Abstract

e13079 Background: BC is the most frequent malignancy in women and is potentially sensitive to hormonal treatment (HR+, HER2+ or -) in approximately 70% of cases. PIK3CA is among the most frequently mutated genes in BC (approximately 40% of cases) and its mutations portend sensitivity to PI3K inhibitors, such as alpelisib, in combination with hormonal treatment in HR+/HER2- cases. However, extended NGS-based testing is not currently recommended by national and international guidelines. Methods: Women aged 18 years or older, with cytological or histological diagnosis of HR+/HER2- mBC, for whom suitable tissue samples were available, were subjected to extended NGS profiling using the FoundationOne, analyzing 324 genes and gene signatures, such as tumor mutational burden (TMB) and microsatellite instability (MSI); and Illumina TruSight Oncology 500, analyzing 500 genes.

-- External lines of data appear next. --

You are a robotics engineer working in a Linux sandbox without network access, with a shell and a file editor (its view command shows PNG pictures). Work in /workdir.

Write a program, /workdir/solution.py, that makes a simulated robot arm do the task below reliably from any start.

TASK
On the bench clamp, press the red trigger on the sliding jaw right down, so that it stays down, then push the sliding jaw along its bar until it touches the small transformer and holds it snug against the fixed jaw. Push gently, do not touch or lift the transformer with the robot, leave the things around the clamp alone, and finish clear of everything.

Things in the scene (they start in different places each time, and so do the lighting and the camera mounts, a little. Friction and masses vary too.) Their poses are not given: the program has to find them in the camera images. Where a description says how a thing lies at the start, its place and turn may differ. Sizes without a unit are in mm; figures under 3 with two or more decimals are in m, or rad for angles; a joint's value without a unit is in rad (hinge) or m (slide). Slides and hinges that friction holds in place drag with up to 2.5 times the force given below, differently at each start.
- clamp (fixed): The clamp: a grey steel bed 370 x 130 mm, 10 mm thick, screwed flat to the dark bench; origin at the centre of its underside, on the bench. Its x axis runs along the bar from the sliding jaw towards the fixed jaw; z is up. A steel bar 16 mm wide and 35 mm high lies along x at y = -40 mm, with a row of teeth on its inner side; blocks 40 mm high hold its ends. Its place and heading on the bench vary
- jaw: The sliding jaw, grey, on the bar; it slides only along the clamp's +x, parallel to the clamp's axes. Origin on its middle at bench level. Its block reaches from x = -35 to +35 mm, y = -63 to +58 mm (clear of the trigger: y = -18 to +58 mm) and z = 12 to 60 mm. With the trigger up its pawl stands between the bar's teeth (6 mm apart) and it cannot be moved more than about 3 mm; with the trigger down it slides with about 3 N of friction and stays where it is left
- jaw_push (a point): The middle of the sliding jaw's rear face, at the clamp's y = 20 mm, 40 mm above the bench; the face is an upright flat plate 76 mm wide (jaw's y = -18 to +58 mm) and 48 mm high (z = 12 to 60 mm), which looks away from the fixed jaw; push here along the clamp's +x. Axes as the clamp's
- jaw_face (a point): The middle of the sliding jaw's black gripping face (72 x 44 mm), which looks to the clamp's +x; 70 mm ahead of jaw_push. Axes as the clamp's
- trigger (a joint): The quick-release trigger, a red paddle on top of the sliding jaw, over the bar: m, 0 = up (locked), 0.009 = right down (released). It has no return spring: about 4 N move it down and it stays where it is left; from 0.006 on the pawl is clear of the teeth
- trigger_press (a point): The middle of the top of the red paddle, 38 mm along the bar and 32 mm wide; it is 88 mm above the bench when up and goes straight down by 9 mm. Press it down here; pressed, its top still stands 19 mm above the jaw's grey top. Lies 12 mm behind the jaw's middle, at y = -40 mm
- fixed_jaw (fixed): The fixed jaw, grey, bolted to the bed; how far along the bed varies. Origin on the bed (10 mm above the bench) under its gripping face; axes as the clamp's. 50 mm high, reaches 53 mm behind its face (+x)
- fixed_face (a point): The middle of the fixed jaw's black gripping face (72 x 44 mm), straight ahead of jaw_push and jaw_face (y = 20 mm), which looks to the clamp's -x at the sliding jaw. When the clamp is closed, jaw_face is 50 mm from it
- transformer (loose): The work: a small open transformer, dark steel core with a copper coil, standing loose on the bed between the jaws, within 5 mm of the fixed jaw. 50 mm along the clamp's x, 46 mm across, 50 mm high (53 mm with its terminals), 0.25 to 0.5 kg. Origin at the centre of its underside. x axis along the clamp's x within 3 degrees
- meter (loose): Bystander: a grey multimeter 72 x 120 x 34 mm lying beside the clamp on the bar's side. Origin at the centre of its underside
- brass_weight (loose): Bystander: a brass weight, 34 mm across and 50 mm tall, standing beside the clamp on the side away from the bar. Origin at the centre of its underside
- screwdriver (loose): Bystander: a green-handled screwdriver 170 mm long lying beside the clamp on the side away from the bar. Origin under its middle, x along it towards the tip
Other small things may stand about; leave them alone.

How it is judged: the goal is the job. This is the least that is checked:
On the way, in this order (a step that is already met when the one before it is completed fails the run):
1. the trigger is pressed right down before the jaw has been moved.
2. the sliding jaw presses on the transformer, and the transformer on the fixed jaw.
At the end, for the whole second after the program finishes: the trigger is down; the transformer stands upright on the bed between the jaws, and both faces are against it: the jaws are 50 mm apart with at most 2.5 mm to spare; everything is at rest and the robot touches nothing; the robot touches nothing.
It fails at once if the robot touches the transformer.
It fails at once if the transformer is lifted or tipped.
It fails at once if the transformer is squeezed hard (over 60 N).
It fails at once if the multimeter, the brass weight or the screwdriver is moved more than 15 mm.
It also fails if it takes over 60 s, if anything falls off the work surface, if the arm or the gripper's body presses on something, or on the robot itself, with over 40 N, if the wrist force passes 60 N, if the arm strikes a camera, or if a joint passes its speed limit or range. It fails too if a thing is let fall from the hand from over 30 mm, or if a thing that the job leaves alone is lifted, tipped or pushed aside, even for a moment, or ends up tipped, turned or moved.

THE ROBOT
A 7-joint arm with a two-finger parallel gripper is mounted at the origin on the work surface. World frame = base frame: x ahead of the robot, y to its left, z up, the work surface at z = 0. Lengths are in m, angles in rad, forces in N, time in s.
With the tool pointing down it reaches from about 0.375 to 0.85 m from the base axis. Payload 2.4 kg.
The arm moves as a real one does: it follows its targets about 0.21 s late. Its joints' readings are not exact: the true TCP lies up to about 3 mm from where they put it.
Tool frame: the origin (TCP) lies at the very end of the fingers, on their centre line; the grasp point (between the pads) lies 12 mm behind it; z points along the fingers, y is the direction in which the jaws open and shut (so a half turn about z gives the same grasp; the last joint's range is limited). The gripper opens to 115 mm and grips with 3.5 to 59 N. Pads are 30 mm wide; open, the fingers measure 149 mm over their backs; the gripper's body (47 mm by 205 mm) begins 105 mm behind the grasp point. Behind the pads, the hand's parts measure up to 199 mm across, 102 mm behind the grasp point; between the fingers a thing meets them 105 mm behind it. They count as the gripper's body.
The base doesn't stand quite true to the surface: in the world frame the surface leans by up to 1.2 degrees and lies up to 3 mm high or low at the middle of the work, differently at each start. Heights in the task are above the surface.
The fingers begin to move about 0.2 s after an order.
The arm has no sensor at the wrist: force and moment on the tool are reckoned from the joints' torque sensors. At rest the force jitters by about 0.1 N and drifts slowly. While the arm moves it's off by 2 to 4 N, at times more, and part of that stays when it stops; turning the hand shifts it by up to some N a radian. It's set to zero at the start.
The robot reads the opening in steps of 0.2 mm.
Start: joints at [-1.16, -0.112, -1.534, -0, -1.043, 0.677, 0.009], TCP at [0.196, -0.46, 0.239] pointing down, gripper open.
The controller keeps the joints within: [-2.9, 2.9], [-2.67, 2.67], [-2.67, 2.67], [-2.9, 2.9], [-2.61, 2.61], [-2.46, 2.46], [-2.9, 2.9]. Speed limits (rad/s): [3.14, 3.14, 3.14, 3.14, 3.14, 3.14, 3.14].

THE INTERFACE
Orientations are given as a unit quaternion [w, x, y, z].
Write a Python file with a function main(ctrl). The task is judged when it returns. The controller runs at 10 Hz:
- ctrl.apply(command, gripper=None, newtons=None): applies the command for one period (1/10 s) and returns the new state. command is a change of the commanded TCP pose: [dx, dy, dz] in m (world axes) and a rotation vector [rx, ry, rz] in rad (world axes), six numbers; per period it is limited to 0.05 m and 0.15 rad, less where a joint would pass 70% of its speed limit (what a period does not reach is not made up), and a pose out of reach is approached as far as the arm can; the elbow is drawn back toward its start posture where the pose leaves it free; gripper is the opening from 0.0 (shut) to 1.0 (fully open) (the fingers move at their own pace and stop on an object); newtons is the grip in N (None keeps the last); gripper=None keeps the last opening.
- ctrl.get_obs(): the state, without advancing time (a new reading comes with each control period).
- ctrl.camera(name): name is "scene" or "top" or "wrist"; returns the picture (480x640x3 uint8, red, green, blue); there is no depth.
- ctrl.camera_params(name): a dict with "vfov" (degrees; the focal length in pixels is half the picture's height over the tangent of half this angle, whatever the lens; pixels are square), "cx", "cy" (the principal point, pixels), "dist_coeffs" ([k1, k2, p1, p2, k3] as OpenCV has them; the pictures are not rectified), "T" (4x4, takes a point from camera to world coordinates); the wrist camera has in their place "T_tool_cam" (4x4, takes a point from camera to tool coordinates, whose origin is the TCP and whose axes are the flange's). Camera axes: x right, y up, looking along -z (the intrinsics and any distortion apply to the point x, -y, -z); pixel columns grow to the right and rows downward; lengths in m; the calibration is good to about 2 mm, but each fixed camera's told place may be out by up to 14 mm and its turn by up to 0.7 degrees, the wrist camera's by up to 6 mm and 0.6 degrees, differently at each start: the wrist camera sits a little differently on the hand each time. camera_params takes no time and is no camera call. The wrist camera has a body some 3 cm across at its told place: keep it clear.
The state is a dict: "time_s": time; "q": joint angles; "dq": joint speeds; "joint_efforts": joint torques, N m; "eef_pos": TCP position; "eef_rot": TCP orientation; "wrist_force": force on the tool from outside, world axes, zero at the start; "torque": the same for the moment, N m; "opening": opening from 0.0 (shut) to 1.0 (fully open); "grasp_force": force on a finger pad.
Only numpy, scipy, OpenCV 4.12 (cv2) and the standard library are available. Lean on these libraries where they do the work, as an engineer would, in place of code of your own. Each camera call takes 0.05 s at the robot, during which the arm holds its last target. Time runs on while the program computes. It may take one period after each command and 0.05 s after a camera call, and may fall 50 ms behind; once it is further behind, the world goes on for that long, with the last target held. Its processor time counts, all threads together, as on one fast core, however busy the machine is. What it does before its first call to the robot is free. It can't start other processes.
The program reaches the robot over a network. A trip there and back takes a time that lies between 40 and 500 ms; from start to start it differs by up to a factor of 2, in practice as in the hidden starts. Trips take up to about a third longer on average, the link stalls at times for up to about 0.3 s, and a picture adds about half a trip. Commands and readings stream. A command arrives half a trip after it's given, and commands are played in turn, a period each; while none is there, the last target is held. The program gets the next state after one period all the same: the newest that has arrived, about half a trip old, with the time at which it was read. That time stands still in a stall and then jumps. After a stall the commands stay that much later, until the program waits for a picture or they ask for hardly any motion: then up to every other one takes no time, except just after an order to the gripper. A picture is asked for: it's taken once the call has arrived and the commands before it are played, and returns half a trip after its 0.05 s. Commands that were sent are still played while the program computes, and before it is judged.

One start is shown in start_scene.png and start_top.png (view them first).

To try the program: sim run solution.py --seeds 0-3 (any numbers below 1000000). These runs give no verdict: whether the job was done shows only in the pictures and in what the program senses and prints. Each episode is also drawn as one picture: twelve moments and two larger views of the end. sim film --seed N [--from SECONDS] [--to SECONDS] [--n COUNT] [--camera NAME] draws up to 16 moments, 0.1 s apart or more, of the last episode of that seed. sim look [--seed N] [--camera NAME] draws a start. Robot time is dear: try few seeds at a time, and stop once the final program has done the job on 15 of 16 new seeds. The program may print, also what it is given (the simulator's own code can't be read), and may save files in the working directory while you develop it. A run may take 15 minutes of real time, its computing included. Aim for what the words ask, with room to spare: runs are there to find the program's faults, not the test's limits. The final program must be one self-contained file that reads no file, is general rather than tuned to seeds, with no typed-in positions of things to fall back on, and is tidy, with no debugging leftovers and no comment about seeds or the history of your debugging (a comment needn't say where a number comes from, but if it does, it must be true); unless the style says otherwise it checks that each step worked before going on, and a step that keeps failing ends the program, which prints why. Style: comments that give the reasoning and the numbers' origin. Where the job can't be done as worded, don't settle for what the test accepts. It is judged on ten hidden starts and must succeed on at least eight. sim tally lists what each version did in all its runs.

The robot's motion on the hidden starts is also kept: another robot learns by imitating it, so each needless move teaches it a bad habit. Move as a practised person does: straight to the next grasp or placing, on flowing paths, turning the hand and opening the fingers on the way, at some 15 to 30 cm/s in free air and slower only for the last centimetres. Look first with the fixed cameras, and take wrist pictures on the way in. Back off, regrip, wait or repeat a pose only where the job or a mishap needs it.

DNA was isolated from formalin-fixed, paraffin-embedded (FFPE) samples, from either the primary or metastatic site. Results: Patients (pts) were analyzed (ductal histology: 52%; lobular: 15%; mixed ductal-lobular: 12%; NOS: 21%), among which 7 (12%) had inadequate pathological material and were considered screening failures. A full molecular report was obtained in 53 patients. The most frequent pathogenic and likely pathogenic alterations (class 5 and 4), listed in descending order of prevalence, are: PIK3CA in 51% of pts (E545K>H1047R>N345K>E542K); CDH1 in 21% (prevalence in lobular carcinoma: 75%; in ductal carcinoma: 3,5%). CCND1 in 28% (all amplifications). FGFR1-2 in 21%, TP53 in 15%, WHSC1L1 and ZNF703 in 13%, RAD21 and TBX3 in 9%. Homologous recombination-related genes, such as BRCA1/2 and PALB2 were altered in <5% while ATM altered in 9% of cases. Many other pathogenic mutations (affecting 69 individual genes) were identified, all with a prevalence <10%. TMB was high (>17 mutations/Mb) in 13% of cases, in one of which MSI was also detected. Conclusions: In our analysis PIK3CA was confirmed to be the most frequently mutated gene (51% of cases); however, due to the specific European regulatory constraints, it was deemed to be actionable in a minority of cases, suggesting that NGS profiling should be performed early on after the diagnosis of metastatic disease, in order to inform the overall therapeutic strategy. Other potentially actionable alterations (FGFR1/2, AKT, HER2 ex 20 mutations) emerged from extended NGS profiling, suggesting its potential utility in selected HR+/HER2- mBC pts.